Saat ini, di Jakarta telah memiliki lima stasiun pantau udara yaitu di Bundaran HI, Kelapa Gading, Jagakarsa, Lubang Buaya, dan Kebon Jeruk. Secara umum pencemaran udara di stasiun pantau tersebut membaik. Namun, di wilayah Jagakarsa masih mengalami peningkatan pencemaran.
Walaupun demikian, menurut Bondan baiknya kualitas udara yang dipantau lima stasiun tersebut masih perlu dipertanyakan.

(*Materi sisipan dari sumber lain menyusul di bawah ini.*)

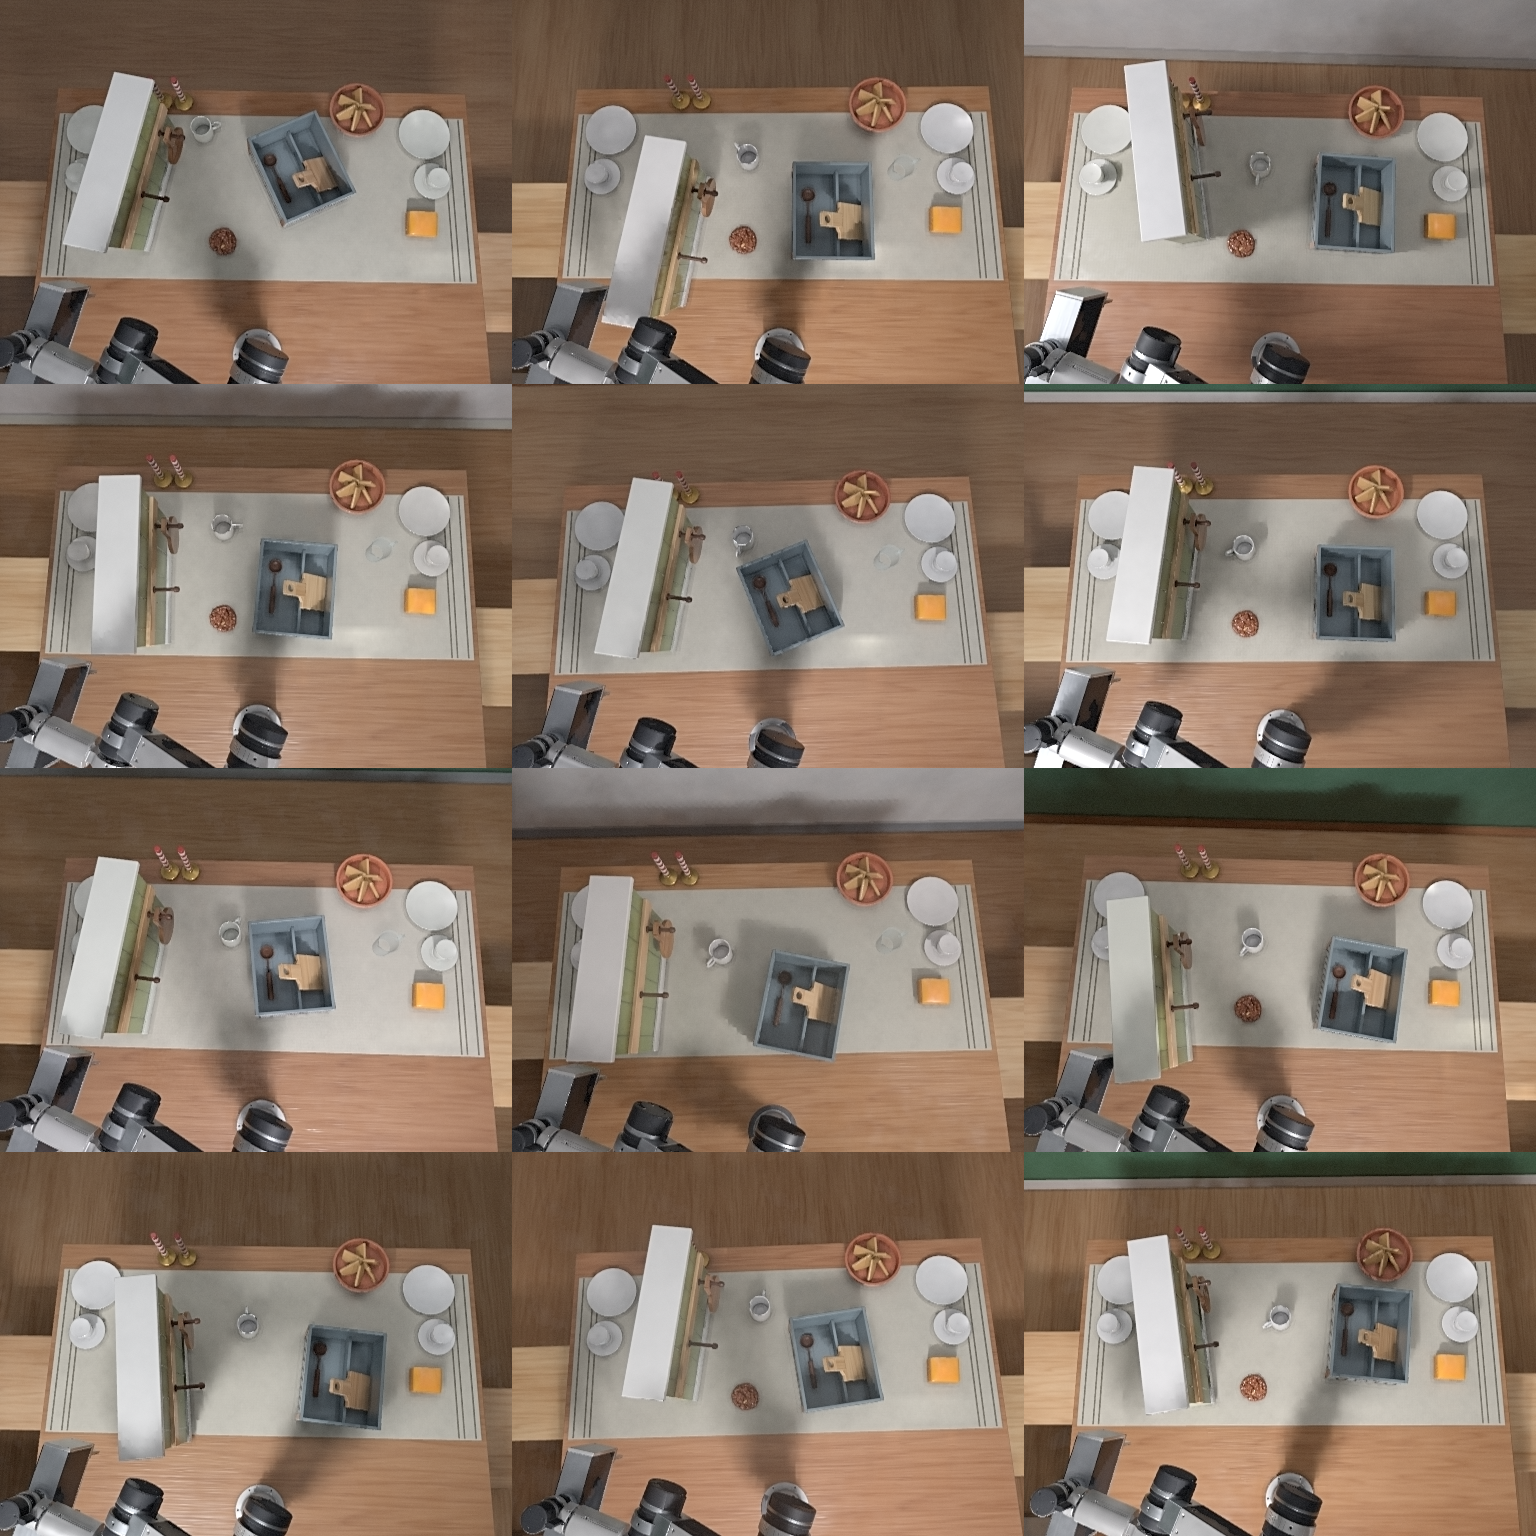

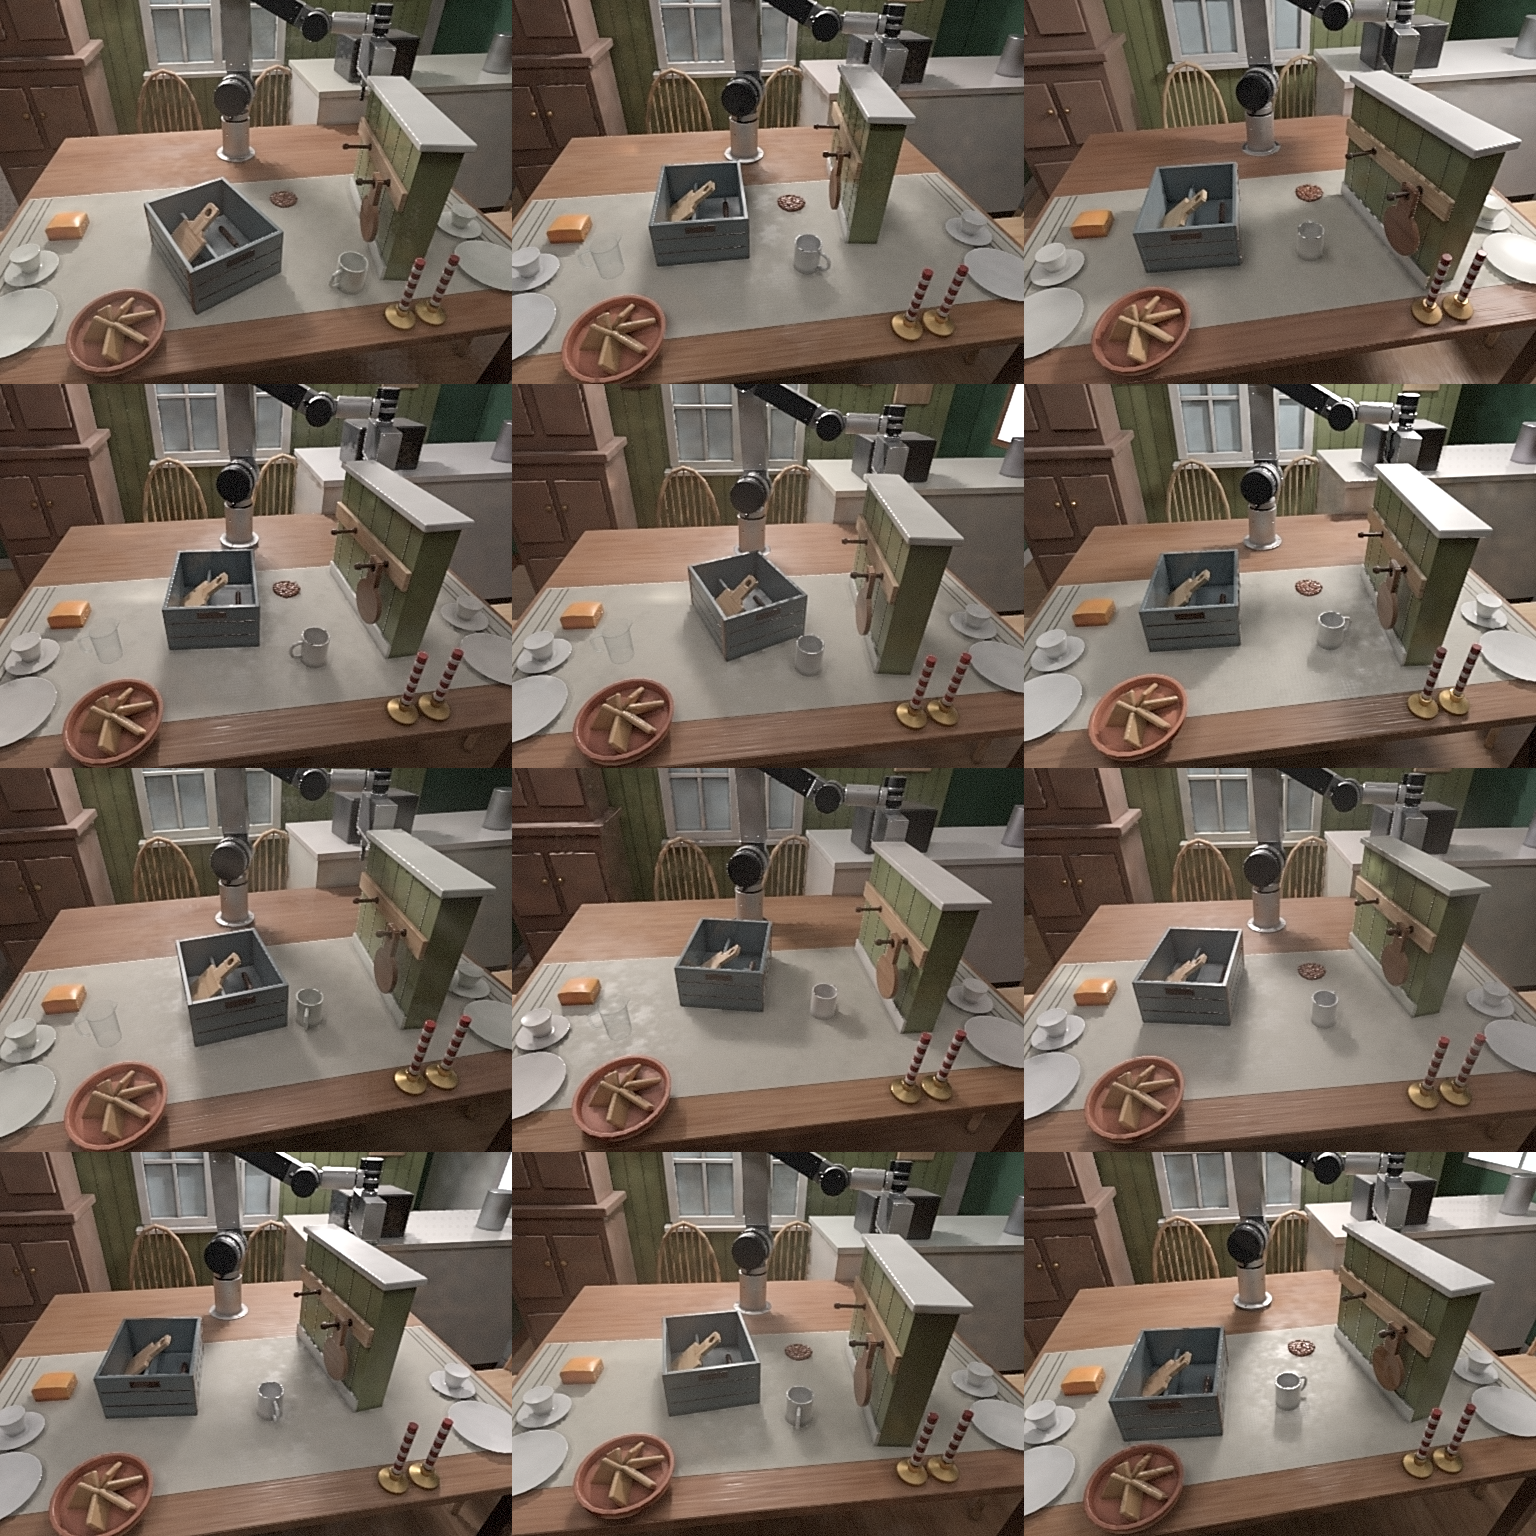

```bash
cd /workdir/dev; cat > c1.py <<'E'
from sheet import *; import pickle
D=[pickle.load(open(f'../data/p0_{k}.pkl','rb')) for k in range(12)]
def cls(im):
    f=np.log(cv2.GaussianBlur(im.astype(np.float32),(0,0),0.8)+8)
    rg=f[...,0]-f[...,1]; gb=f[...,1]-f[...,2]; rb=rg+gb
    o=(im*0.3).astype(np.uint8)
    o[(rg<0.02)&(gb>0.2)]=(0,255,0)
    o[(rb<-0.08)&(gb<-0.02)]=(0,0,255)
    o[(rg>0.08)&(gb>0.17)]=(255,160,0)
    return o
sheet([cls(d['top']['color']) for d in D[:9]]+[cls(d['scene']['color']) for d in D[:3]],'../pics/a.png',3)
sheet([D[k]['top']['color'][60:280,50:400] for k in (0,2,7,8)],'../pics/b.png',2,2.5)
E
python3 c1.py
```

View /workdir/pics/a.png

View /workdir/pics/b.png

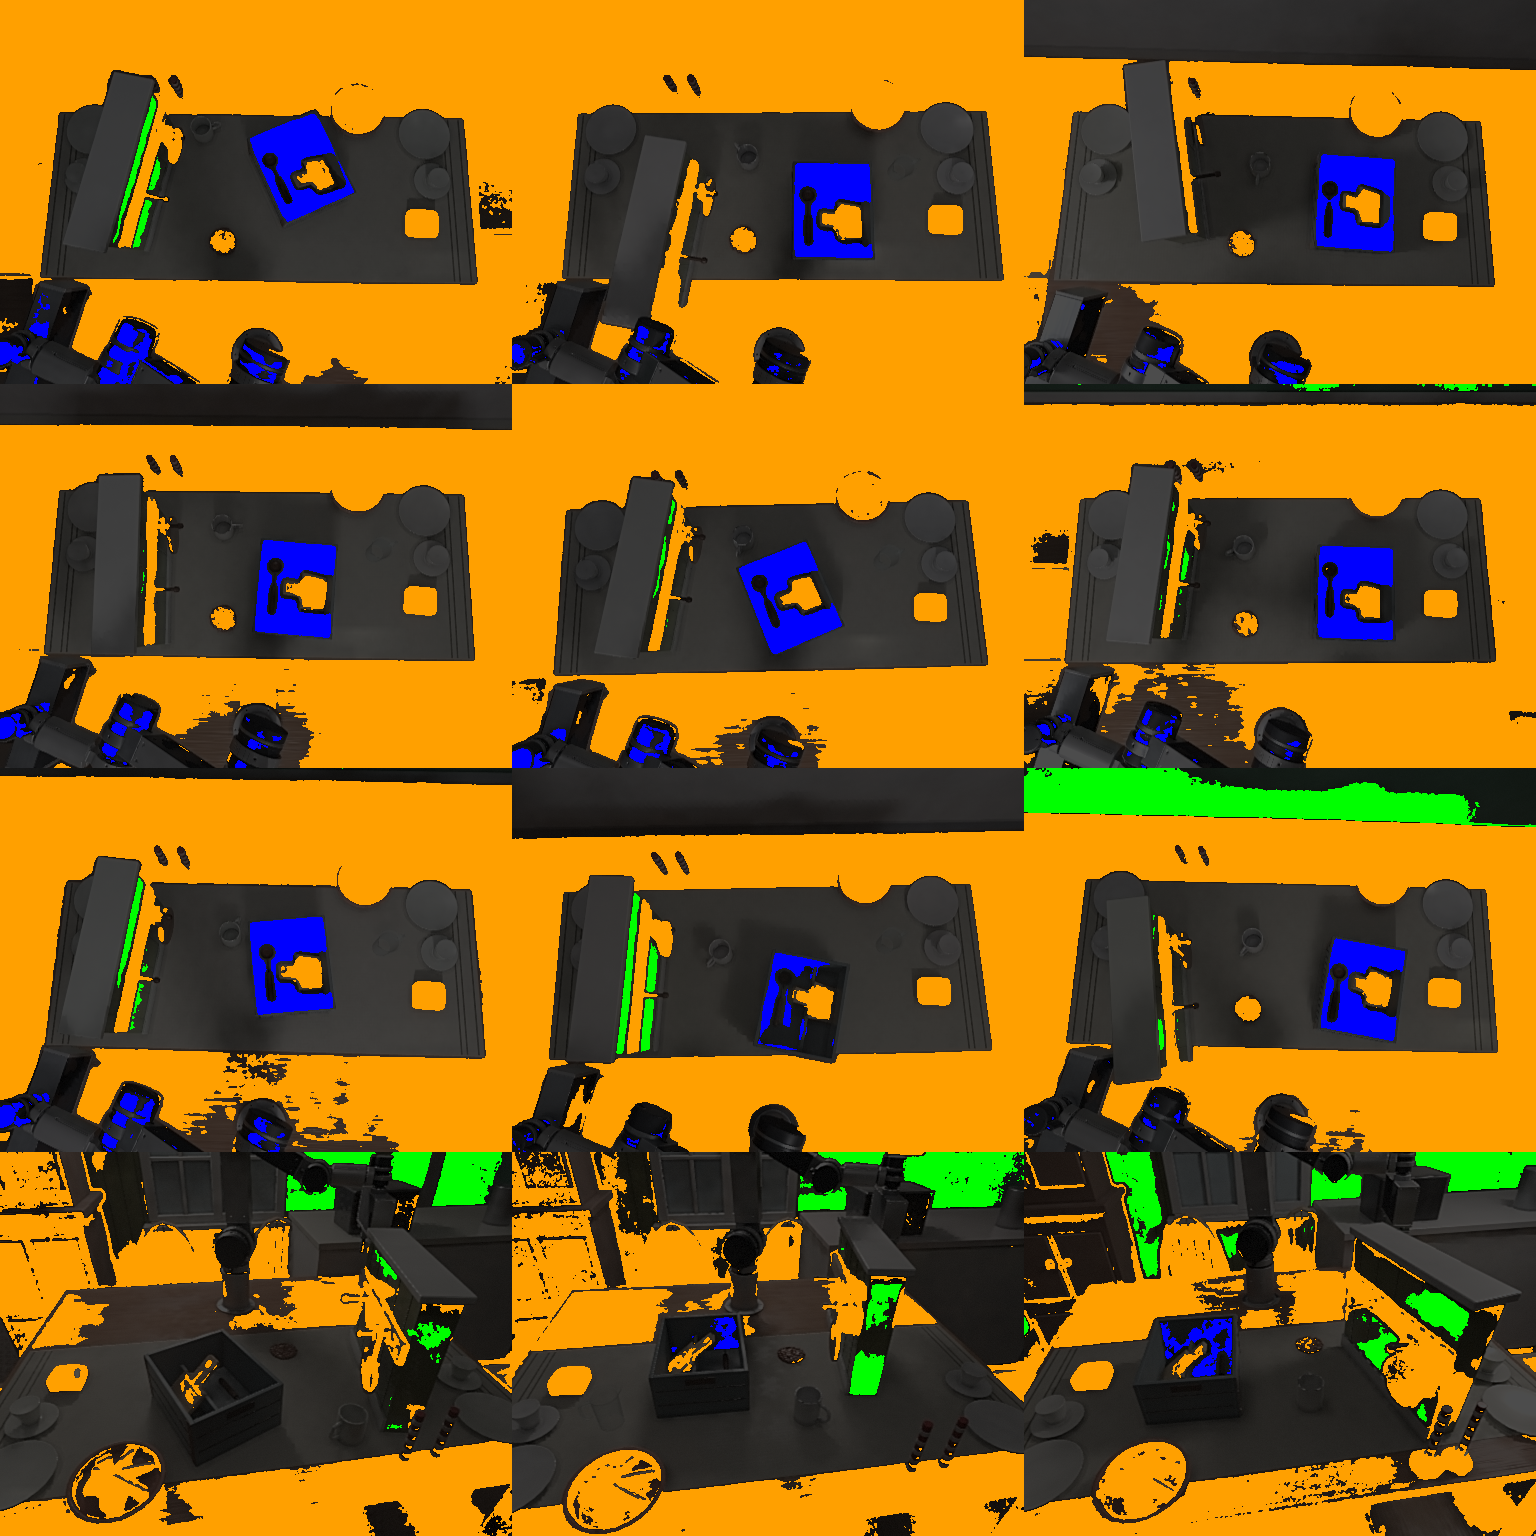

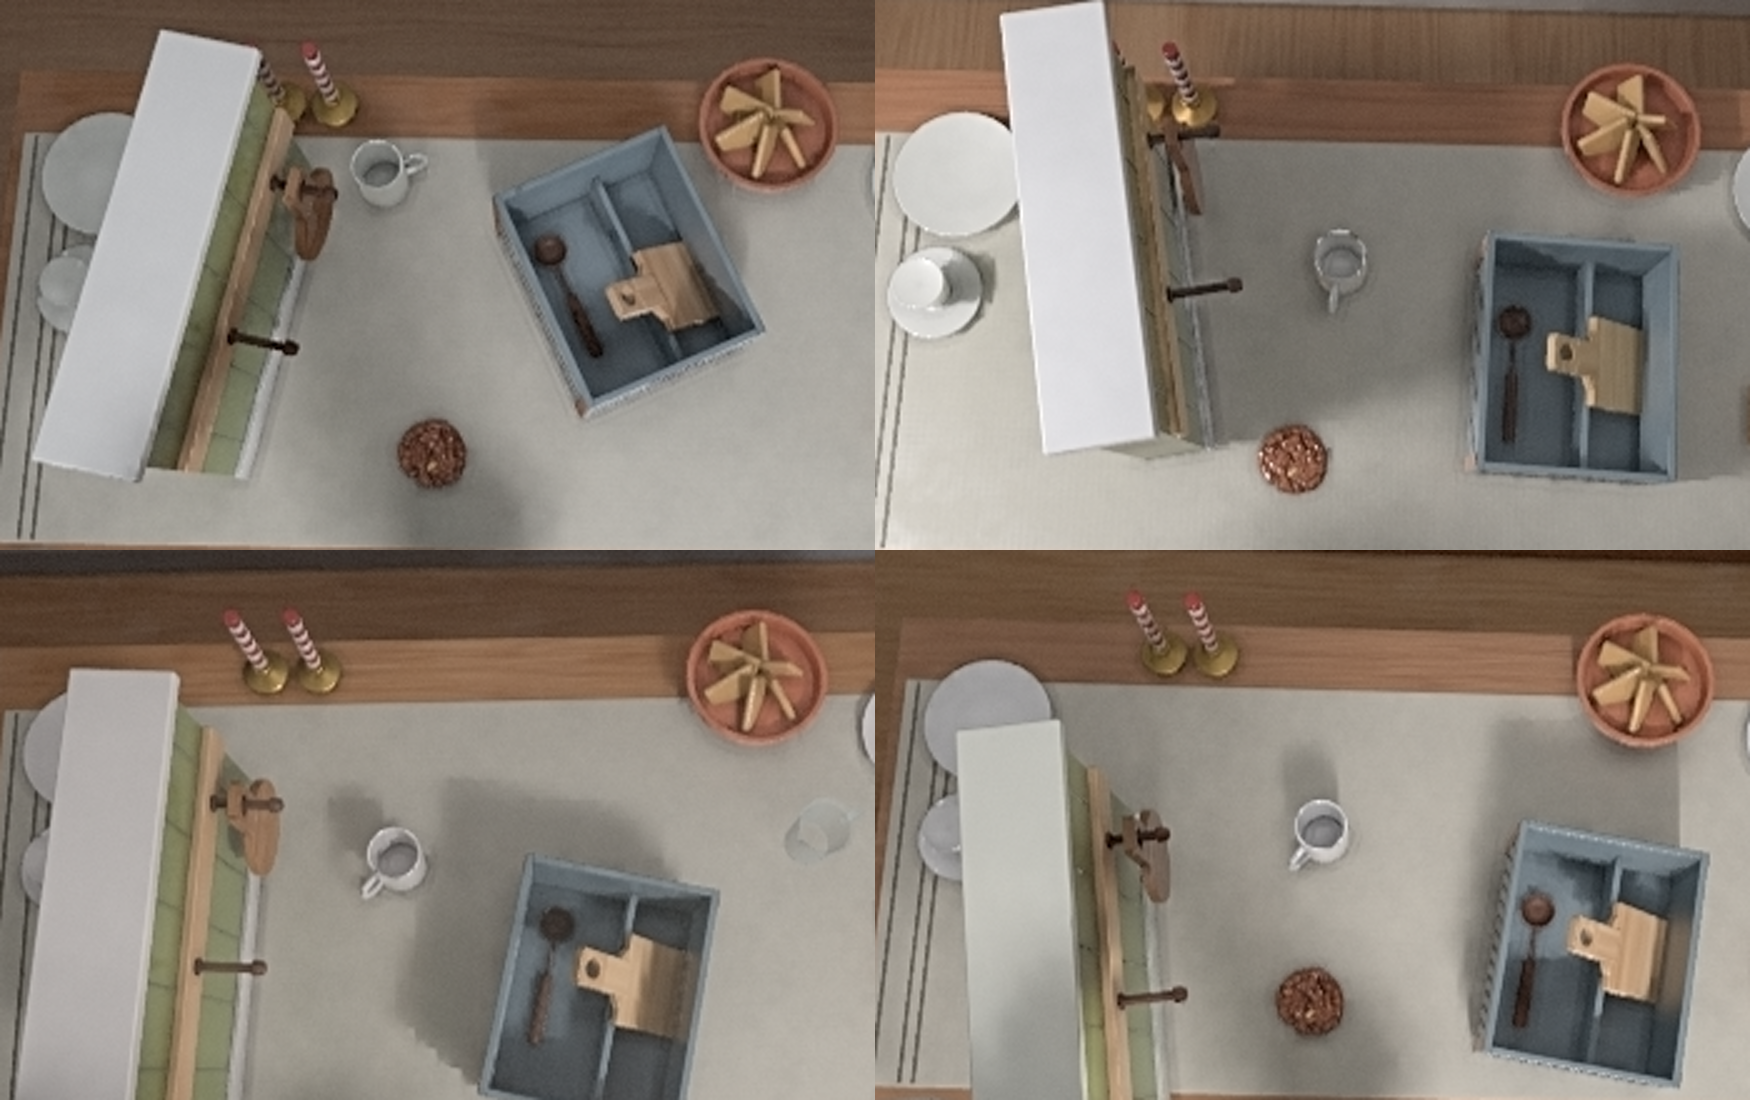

Hal ini terkait perbedaan standar baku mutu yang dimiliki Kementerian Lingkungan Hidup dan Kehutanan (KLHK) dan WHO.
"Jadi wajar ketika dibilang kita tidak melebihi batas karena standarnya jauh dari standar WHO. Bayangkan kalau atlet Asian Games datang ke Indonesia dengan harapan standar udaranya menyerupai WHO sementara kita masih menggunakan standar yang di atas," tutur Bondan.
Untuk diketahui, baku mutu yang dimaksud misalnya adalah parameter tingkat pencemaran NO2 dari Peraturan Pemerintah no 41 tahun 1999 sebesar 100 mikrogram permeter kubik. Sementara itu, berdasarkan revisi yang sedang digodok hanya menjadi 90 mikrogram permeter kubik. Sedangkan standar WHO adalah 40 mikorgram permeter kubik. "Di stasiun pantaunya memang kelihatan bagus. Padahal itu karena standarnya yang ketinggian," tambah dia.